MOVES to take playing fields across Colchester “out of the hands of politicians” have been welcomed.

Colchester Council is drawing up plans for the borough’s green spaces to be placed in trust so they can’t be sold off for development.

Officials are drawing up a list of play areas and recreation grounds suitable for protection by the Fields in Trust organisation. The independent group works with local authorities to draw up legal agreements to protect playing fields from development.

Anne Turrell, Lib Dem council leader, said: “These sites are to provide open space for recreation and for the benefit of local people, not to be built on.

“While they are already protected by being designated as open land in the local development framework, that designation can be changed to make them available to developers.

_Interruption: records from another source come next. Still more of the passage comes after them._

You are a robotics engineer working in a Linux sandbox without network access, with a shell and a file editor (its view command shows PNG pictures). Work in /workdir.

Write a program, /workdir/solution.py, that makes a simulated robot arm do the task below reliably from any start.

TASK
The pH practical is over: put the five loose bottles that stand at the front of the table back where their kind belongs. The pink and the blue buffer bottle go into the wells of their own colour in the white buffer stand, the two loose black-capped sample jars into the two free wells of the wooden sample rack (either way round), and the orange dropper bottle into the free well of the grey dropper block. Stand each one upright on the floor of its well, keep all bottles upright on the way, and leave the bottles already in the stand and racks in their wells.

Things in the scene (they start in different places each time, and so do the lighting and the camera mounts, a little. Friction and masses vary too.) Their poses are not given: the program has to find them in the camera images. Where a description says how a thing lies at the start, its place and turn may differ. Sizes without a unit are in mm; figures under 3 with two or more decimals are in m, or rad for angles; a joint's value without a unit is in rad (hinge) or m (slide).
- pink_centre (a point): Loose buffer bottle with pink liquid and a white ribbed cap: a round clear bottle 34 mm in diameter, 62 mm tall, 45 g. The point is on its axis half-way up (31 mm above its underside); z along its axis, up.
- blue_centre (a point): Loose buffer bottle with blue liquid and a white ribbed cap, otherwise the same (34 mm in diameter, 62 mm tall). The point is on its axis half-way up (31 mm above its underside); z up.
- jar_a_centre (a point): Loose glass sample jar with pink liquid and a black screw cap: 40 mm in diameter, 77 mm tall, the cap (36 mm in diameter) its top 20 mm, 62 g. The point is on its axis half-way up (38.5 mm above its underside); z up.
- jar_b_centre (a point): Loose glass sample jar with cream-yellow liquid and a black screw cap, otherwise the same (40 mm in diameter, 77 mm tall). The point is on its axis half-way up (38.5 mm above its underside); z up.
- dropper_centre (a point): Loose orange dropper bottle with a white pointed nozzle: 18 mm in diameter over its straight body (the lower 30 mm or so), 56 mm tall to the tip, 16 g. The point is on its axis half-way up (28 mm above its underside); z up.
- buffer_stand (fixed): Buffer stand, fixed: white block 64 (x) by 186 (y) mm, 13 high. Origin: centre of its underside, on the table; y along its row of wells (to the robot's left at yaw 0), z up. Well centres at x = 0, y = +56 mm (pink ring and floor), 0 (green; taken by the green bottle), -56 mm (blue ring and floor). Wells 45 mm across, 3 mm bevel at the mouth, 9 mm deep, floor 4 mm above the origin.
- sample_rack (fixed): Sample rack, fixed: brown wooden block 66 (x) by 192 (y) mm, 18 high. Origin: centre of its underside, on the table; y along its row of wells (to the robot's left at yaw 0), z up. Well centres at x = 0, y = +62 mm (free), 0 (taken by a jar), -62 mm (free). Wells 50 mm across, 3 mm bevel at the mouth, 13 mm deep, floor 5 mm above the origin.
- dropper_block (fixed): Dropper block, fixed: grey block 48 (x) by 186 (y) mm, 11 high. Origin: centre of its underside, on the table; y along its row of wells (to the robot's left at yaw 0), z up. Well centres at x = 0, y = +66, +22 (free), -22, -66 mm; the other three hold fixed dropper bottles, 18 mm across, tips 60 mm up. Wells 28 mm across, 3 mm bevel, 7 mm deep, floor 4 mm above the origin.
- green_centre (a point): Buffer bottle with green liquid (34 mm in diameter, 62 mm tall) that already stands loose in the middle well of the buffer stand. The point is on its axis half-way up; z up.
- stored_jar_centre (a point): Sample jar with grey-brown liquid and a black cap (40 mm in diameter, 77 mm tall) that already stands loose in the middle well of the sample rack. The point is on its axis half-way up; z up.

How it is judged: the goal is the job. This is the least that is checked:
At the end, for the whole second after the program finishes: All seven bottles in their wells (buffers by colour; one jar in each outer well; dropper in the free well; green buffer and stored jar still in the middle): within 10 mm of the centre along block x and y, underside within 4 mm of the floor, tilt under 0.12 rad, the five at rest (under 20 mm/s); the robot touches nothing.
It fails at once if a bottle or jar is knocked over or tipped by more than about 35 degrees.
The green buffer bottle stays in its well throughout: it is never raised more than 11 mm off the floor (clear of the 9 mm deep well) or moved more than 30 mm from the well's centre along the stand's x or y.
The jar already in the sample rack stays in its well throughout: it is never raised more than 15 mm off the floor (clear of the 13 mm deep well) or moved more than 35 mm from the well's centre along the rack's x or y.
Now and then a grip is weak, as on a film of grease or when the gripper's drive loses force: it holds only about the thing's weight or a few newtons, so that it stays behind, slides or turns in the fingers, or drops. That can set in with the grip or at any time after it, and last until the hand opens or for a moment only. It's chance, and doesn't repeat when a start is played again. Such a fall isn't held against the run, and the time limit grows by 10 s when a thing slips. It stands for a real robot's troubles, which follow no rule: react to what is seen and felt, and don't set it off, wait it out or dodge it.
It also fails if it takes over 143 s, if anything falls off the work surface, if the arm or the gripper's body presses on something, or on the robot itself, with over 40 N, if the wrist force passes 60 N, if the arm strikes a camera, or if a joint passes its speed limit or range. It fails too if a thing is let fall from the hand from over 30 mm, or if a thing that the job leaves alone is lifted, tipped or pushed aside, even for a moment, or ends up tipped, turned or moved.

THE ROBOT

“Placing them in trust would put an extra bureaucratic hurdle in the way of that happening.”

Mrs Turrell said general and local elections next month meant progress on the scheme had slowed down, but officers have promised rapid progress after May 6.

Sites already identified as suitable include the play area and rugby ground in Mill Road and the Mile End recreation ground, off Ford’s Lane.

More than 2,000 homes are scheduled to be built in the Mile End area, with the recreation ground identified as a possible site for a new secondary school.

Will Quince, Conservative Parliamentary candidate for Colchester, welcomed the council’s proposal.

He said: “I was the first to propose the Mile End fields should be put in trust, because people are desperate for this land to be protected.

“We do not have enough open, green space in Colchester as it is.”

Violet Cadman, 80, of Mill Road, Colchester, said: “It’s good for the children who go there and play. There’s always somebody on there. I think Mile End is getting overrun with new houses.

“I know people want places to live, but it’s getting very dense. A lot of houses don’t have gardens now, so these fields are important.”

Emma Vince, 20, Mill Road, Colchester, said: “It's a really good move. When we moved here 13 years ago it was fields opposite us.

“They are nice housing estates now but it was better for us when it was fields.”